Les chansons de Luis Mariano étaient pour la plupart truffées de mots espagnols. Entre autres, la chanson thème du film La Belle de Cadix, où on parle de caballeros, de posada, des hidalgos, Juanito de Cristobal et Pedro le matador. Ce n’était vraiment pas étonnant si la Belle de Cadix, à la fin du premier couplet « ne voulait pas d’un amant » et à la fin du deuxième, « est entrée au couvent »!

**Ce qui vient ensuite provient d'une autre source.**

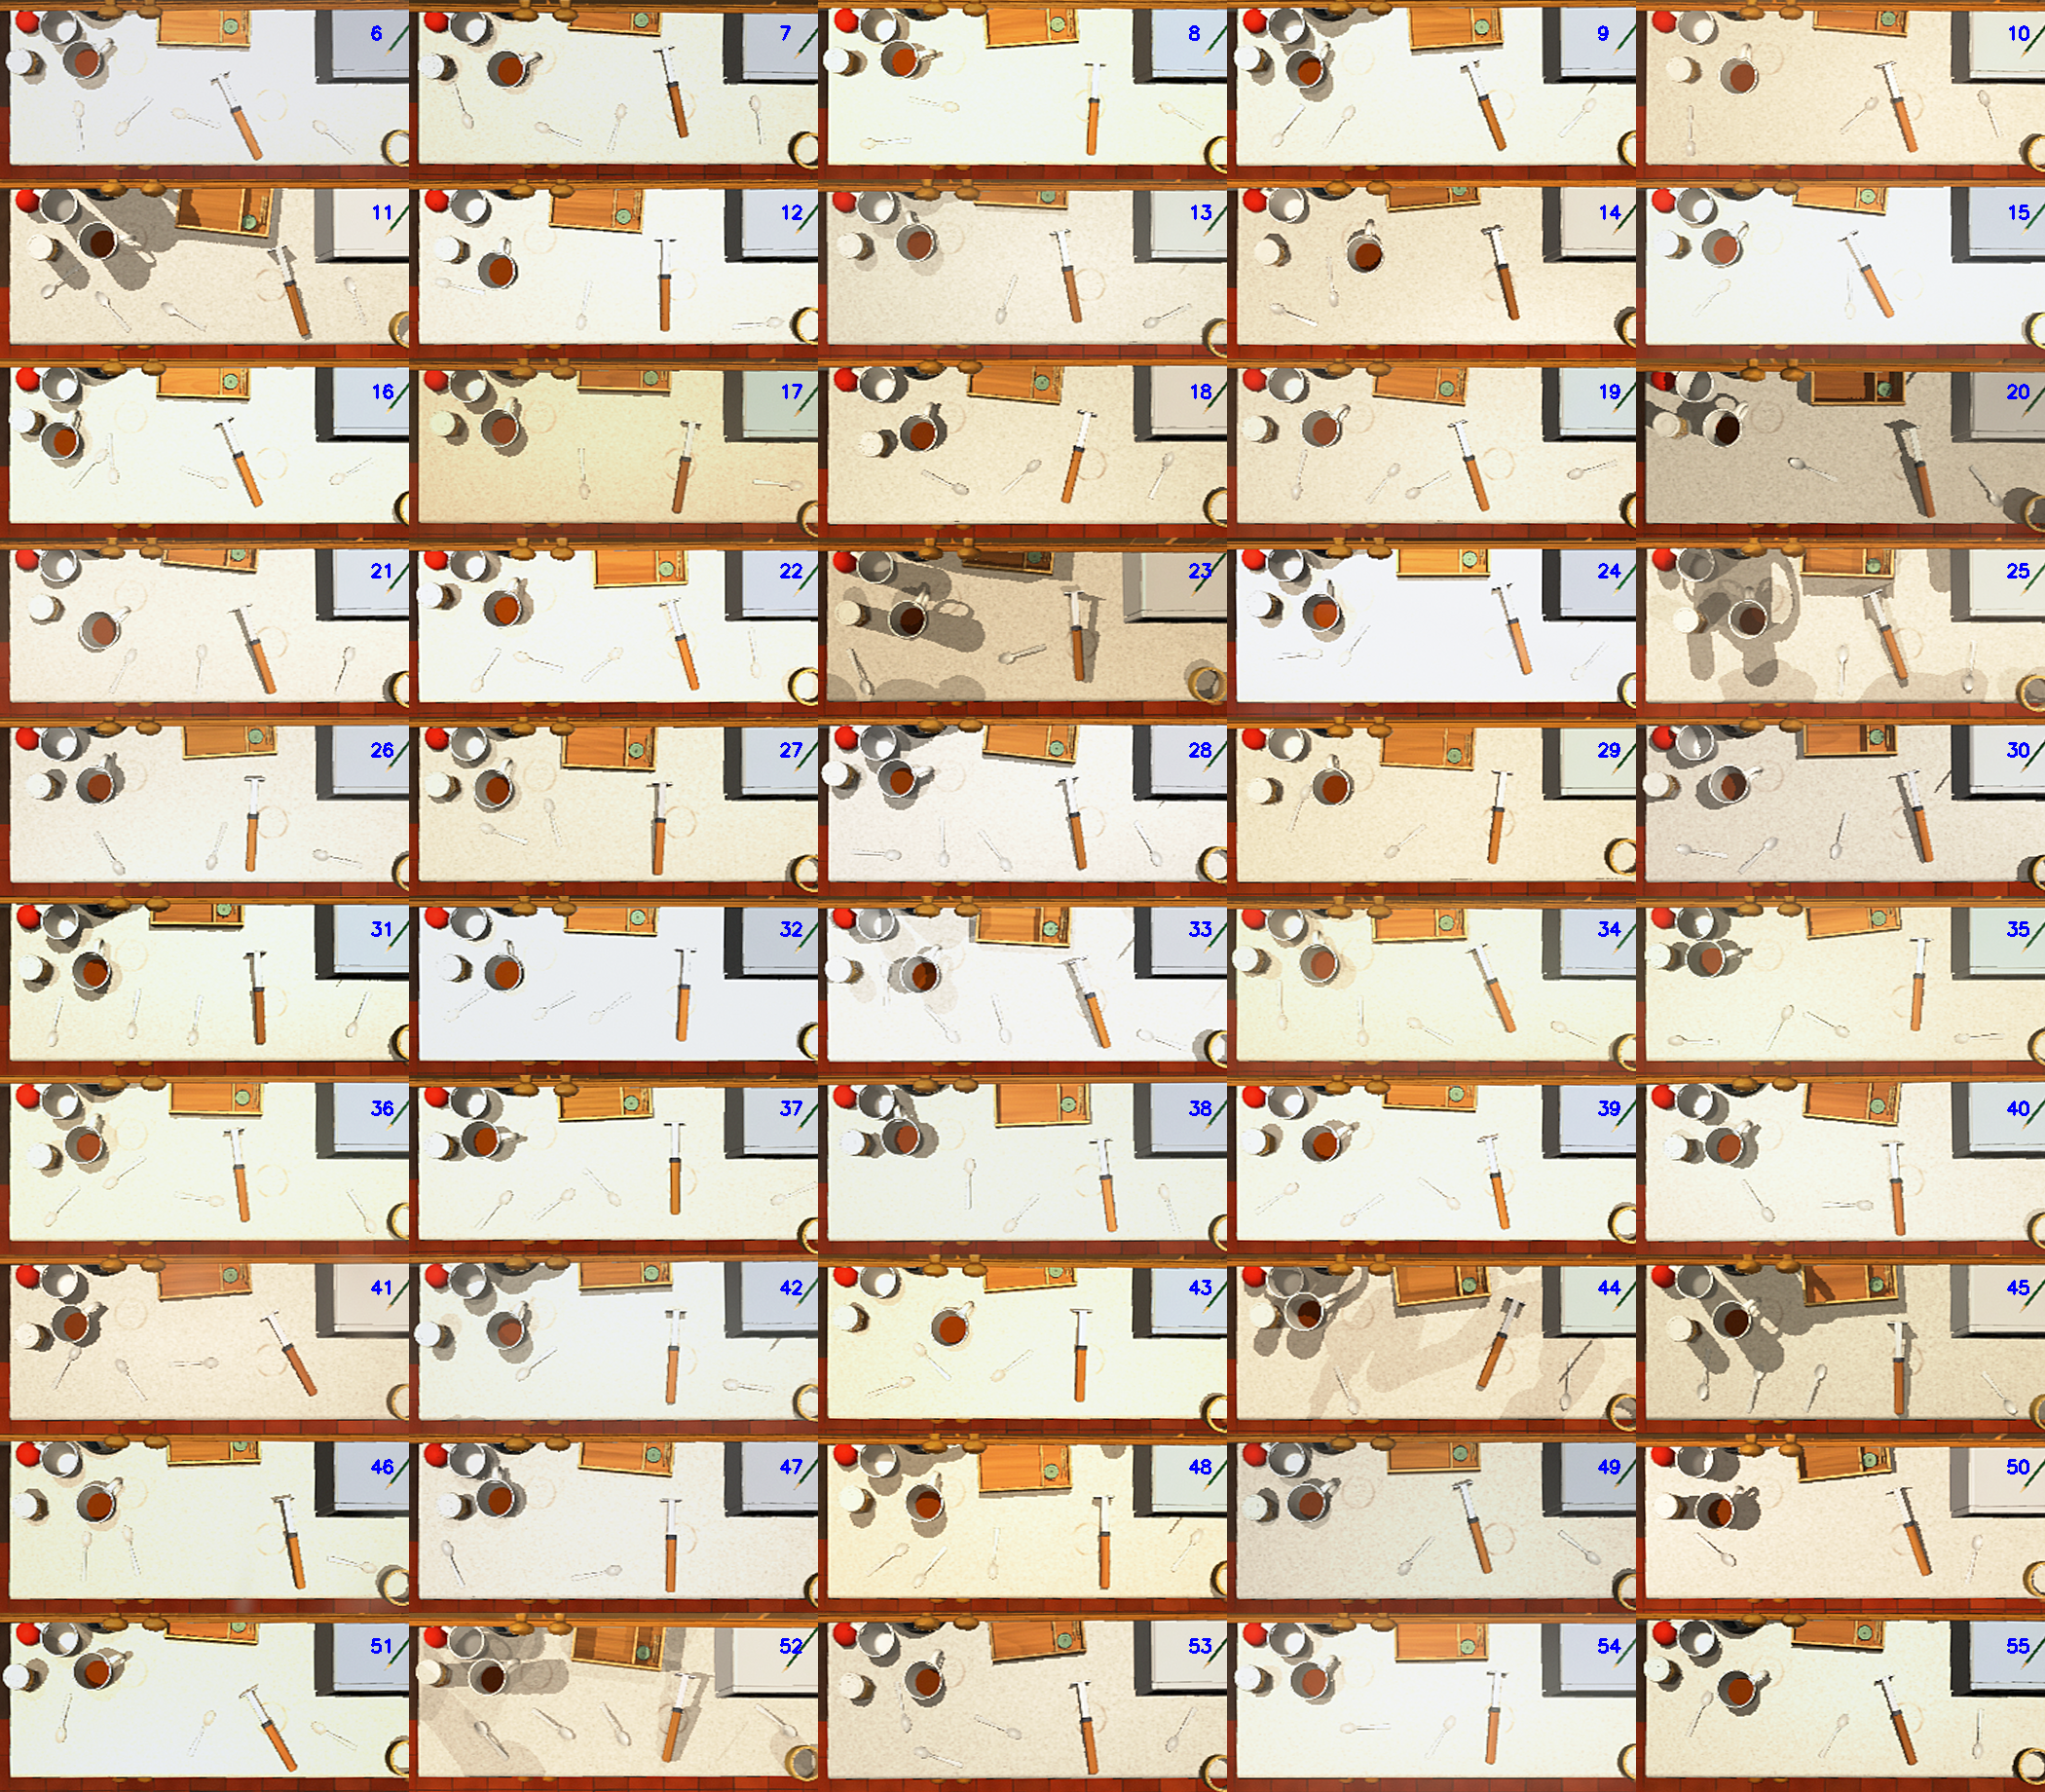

Je me suis égarée avec Luis Mariano… rien que de très normal! Mais je reviens à Rina Ketty dont les mélodies rythmées étaient aussi sujettes à des changements de paroles de notre part lorsque nous étions enfants. Une de ses plus belles chansons a pour titre Montevideo, qu’on s’amusait à nommer « Montez vider l’veau ». Et pourtant, quelques années plus tard, alors que je commençais à connaître les chansons à la mode et que je me faisais un devoir d’apprendre consciencieusement toutes les paroles, c’est justement Montevideo que j’ai interprété pour ma première soirée d’amateurs. Ce genre de veillée était très à la mode. Tous ceux et celles qui chantaient ou jouaient d’un instrument donnaient leur nom pour participer à ce concours, où les gagnants recevaient un prix, jamais bien gros; mais ce qui importait, c’était de participer et d’être applaudi, comme de vrais artistes! Ma tante Rollande était l’accompagnatrice attitrée. Elle jouait du piano à l’oreille et pouvait accompagner presque n’importe quelle pièce… même quand l’interprétation était plus ou moins juste. C’était elle qui m’avait suggéré cette chanson, dont la musique, sur un rythme sud-américain, est assez difficile. C’était toutefois une pièce qui mettait en valeur autant le talent de l’accompagnatrice que celui de l’interprète. Vous me demandez si j’ai gagné? Je ne m’en souviens même pas… mais il me semble que je portais une robe mauve.
Pour terminer, j’emprunte quelques-unes des paroles de Sombreros et mantilles :
« J’ai quitté le pays de la guitare… Mais son doux souvenir en mon âme s’égare… Dans un songe souvent, tandis que mon cœur bat… Il me semble entendre tout bas… Une chanson qui vient de là-bas. » Il me faudrait plutôt dire, « une chanson qui vient de ce temps si lointain ». À une prochaine parlure!